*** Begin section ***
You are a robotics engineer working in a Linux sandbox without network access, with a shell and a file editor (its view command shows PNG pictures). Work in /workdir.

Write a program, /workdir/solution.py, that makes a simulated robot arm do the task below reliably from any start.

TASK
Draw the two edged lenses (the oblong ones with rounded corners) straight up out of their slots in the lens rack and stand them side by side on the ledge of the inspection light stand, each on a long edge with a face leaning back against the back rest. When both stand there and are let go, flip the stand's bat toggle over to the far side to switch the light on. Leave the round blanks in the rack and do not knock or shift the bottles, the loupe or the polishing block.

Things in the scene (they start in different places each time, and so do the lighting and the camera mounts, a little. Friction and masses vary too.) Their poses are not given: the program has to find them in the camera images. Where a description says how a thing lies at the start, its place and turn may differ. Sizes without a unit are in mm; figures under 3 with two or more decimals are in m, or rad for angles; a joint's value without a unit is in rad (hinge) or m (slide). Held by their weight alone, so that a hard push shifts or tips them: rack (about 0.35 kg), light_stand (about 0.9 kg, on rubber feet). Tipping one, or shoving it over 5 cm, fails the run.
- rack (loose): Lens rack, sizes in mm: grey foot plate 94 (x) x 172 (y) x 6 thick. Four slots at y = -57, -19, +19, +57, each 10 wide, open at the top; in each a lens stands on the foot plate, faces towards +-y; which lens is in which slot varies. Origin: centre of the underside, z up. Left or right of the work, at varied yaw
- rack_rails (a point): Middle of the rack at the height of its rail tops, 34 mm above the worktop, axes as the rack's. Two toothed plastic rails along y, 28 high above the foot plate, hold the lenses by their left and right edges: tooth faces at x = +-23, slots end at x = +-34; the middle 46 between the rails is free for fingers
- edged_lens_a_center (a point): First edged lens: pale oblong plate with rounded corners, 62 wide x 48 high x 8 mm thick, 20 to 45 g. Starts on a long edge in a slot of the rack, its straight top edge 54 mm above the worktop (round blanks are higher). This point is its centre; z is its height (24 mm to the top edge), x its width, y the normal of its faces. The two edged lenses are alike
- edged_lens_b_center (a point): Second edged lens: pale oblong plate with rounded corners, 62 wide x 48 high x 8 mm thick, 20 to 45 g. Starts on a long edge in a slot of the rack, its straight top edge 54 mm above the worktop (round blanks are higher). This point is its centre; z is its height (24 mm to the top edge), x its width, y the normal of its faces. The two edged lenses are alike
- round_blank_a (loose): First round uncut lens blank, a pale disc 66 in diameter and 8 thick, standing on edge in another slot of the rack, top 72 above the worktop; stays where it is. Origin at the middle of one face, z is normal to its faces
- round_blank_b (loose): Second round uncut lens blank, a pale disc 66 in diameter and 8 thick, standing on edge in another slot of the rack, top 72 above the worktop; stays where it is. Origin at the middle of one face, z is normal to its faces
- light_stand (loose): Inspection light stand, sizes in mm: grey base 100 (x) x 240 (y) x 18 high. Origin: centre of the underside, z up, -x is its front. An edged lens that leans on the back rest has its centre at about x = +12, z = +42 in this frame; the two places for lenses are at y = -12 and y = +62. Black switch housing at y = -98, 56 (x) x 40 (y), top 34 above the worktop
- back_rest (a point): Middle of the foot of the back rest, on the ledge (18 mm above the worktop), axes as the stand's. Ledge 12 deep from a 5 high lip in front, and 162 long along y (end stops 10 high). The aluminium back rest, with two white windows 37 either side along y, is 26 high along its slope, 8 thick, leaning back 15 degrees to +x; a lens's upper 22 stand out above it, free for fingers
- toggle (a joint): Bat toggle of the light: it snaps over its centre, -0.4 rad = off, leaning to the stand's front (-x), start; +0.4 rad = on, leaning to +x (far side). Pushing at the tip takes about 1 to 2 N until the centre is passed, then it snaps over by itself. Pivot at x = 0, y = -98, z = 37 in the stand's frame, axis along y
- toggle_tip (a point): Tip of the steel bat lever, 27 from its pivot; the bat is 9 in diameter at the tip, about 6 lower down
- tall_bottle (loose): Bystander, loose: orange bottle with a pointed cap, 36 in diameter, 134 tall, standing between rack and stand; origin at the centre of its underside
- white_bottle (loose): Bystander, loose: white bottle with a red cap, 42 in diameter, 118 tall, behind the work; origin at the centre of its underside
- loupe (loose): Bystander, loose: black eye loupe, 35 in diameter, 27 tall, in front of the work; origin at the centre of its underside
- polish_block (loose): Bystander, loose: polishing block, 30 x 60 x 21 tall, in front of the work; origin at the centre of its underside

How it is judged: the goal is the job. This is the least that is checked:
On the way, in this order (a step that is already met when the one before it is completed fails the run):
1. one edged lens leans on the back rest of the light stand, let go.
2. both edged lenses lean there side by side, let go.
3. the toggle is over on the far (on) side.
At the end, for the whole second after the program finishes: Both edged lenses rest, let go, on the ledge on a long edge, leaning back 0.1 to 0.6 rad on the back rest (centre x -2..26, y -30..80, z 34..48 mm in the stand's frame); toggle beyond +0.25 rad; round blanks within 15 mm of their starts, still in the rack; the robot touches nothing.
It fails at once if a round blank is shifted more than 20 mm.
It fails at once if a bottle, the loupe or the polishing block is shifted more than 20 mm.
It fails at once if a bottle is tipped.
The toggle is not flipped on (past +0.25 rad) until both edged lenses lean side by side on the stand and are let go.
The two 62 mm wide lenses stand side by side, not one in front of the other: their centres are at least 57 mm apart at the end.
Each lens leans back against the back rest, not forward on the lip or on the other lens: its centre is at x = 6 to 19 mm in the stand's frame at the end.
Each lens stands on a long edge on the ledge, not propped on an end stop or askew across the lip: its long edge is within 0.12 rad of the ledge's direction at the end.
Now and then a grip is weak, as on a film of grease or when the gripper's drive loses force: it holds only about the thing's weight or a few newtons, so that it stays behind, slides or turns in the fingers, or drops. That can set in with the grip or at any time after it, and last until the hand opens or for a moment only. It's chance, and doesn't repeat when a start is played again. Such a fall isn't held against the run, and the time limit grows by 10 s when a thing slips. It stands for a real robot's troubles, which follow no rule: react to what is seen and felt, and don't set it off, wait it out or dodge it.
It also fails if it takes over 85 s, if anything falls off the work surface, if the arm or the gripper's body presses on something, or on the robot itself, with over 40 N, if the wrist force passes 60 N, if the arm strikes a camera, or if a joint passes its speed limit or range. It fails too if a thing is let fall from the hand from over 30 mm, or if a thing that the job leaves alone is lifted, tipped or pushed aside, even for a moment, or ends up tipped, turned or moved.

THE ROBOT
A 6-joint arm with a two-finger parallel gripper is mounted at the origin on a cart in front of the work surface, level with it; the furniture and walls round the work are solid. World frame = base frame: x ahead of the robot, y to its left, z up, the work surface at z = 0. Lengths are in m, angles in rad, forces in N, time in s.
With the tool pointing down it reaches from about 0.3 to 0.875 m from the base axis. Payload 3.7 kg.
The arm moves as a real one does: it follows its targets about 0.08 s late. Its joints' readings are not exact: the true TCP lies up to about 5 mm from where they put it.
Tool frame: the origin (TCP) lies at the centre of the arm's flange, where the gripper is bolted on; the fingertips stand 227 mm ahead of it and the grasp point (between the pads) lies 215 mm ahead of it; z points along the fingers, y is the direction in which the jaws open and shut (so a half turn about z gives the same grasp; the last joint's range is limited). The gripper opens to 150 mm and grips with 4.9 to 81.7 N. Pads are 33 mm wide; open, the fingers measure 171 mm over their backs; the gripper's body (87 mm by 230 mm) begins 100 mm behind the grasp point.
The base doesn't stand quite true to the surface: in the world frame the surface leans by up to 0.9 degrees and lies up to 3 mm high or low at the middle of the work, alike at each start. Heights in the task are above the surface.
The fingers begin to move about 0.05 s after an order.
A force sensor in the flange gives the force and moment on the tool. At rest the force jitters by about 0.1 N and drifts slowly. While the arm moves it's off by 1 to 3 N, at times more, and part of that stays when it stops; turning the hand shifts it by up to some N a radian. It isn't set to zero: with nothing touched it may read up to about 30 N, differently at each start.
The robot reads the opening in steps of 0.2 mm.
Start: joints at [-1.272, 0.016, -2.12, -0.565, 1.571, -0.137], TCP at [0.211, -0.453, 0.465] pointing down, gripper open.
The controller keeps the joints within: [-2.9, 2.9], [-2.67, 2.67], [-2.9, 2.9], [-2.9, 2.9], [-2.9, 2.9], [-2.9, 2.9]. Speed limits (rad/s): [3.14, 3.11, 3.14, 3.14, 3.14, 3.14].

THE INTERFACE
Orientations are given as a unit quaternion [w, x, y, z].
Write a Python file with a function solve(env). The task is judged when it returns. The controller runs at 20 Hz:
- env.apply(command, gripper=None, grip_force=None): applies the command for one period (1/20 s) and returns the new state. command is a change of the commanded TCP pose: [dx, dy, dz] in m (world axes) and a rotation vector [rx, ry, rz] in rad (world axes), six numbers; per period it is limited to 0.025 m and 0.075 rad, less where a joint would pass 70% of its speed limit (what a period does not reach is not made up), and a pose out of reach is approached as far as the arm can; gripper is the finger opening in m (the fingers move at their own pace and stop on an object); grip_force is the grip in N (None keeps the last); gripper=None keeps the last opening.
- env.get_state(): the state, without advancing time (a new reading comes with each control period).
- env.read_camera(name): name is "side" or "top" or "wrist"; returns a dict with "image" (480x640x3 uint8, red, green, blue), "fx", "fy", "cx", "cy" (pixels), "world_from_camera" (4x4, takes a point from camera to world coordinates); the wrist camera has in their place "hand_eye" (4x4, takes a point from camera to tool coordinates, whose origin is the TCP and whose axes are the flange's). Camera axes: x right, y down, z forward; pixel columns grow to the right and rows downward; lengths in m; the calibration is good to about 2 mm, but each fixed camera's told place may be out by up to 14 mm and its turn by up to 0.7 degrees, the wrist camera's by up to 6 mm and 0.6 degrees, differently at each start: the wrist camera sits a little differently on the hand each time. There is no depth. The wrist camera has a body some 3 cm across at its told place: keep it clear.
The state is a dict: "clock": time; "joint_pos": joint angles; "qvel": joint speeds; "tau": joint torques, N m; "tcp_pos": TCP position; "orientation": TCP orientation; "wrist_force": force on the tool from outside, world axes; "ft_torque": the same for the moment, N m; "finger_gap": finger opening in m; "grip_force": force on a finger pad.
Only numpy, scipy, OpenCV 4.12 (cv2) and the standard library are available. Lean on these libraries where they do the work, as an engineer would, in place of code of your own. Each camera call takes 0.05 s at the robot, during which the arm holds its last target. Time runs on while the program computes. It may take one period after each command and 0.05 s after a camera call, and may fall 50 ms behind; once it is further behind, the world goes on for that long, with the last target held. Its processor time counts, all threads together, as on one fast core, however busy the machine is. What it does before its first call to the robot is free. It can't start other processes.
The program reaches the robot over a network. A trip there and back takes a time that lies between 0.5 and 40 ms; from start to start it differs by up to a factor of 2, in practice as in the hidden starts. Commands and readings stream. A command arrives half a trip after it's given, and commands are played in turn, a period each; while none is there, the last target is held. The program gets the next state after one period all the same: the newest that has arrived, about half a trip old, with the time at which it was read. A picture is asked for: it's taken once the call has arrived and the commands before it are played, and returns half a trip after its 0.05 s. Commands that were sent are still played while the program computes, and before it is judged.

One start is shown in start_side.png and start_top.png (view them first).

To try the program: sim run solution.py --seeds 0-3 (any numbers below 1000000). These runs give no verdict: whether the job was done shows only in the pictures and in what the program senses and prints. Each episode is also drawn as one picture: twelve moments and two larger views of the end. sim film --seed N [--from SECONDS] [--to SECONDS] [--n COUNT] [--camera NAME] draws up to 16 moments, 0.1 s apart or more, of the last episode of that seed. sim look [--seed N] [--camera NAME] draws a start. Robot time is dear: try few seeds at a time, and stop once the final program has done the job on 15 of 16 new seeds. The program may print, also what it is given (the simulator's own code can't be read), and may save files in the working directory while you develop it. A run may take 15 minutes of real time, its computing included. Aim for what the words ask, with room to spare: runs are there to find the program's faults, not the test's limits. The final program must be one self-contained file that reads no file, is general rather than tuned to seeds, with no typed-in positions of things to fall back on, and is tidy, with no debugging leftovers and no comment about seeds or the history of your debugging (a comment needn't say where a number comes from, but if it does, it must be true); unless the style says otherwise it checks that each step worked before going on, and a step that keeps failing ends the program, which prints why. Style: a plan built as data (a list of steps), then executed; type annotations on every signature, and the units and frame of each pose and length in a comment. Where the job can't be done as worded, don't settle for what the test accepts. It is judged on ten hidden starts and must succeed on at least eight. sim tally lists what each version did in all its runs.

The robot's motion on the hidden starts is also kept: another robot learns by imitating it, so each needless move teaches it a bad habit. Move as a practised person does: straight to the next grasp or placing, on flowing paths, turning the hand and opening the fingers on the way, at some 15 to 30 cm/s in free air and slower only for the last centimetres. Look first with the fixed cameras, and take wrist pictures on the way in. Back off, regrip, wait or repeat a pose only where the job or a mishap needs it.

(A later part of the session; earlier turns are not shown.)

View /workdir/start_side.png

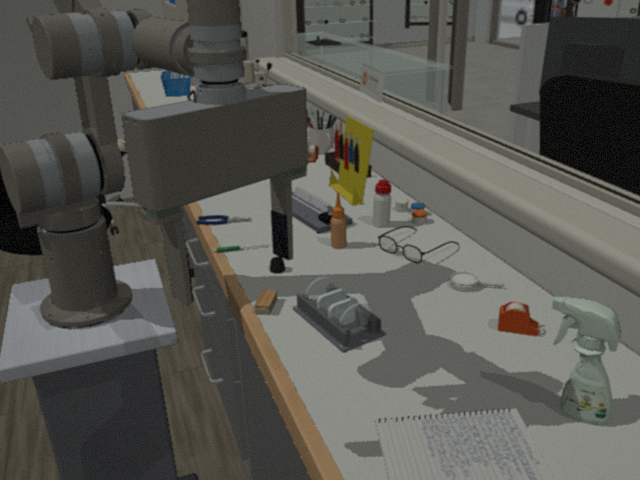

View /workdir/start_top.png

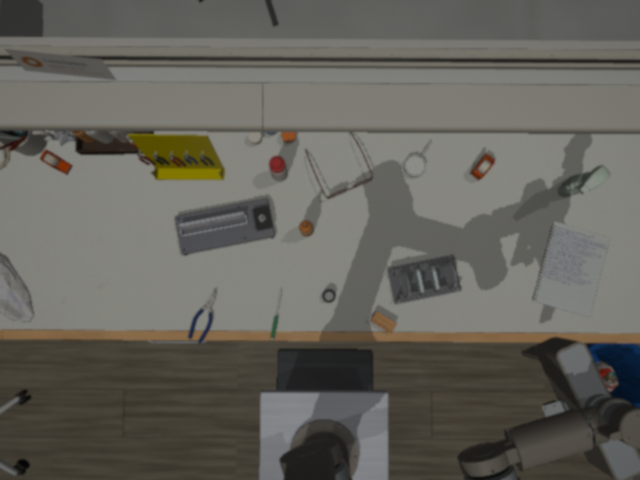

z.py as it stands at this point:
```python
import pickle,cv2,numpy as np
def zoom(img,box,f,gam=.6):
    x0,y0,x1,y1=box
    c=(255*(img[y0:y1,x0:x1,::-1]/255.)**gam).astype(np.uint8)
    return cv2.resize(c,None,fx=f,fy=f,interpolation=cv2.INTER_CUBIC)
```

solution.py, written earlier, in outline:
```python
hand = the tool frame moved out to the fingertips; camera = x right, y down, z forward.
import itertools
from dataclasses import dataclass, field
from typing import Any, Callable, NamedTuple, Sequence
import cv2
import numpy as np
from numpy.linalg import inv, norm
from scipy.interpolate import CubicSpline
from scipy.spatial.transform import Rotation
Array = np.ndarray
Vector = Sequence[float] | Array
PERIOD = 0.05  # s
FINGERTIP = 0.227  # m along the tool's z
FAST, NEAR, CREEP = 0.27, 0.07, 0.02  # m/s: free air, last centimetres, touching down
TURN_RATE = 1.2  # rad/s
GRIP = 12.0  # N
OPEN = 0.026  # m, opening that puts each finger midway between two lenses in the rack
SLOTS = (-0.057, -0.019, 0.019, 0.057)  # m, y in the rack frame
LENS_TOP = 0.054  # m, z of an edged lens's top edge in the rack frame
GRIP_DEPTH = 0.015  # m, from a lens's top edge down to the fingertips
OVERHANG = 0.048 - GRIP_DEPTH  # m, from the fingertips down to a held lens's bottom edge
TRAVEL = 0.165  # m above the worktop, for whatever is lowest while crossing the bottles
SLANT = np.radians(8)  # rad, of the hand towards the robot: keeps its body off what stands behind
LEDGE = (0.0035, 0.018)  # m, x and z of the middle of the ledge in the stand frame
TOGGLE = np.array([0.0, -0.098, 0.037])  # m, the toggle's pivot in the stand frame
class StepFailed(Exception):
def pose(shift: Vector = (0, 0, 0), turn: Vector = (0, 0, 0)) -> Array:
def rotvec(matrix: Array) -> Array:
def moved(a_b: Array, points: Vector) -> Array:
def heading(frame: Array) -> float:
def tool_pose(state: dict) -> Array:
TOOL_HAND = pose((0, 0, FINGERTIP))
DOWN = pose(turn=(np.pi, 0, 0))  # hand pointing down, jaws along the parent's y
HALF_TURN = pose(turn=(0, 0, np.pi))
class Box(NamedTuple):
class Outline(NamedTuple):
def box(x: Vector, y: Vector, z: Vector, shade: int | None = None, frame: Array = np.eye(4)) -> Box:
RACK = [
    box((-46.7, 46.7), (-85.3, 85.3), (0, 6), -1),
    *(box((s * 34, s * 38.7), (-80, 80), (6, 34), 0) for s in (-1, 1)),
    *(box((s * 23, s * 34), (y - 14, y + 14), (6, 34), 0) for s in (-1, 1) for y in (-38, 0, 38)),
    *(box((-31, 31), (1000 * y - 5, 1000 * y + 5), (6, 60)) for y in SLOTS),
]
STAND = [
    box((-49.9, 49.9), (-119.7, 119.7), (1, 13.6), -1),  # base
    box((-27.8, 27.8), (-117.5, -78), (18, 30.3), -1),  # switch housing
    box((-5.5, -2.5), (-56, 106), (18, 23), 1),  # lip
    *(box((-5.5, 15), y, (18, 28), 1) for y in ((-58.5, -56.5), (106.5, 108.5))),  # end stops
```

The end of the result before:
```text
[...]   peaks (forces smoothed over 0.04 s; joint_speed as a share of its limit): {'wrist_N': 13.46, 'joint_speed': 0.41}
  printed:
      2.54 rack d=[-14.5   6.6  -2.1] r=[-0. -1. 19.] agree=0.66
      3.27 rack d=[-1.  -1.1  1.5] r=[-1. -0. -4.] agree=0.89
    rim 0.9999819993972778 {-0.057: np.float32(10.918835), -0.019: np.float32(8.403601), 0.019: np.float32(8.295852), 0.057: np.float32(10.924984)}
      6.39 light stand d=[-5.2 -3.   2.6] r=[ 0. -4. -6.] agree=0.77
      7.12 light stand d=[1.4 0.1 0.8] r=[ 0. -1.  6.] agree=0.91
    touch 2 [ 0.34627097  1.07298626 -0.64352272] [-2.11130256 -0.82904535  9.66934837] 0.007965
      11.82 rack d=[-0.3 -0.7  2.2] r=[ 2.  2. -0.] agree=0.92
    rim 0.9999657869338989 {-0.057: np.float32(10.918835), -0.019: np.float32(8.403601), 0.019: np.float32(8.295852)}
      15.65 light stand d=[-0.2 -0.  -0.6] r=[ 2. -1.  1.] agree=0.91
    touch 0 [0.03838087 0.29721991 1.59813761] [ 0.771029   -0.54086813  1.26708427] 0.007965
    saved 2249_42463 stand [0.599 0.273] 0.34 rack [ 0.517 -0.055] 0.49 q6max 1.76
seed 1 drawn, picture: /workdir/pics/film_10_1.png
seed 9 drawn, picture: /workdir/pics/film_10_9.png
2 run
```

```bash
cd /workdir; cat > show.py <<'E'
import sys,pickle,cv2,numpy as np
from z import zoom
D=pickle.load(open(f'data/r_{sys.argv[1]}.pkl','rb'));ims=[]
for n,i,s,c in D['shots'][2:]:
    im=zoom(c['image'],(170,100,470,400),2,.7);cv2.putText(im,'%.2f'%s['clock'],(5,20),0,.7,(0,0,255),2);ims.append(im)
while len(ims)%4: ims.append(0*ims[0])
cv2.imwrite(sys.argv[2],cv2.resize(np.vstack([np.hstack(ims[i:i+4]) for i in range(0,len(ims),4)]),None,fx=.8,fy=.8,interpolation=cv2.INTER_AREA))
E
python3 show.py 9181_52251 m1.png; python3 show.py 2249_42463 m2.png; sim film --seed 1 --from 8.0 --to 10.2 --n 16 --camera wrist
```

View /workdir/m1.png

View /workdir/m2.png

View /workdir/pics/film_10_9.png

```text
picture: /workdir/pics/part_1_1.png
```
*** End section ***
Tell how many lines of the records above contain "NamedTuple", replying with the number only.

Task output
3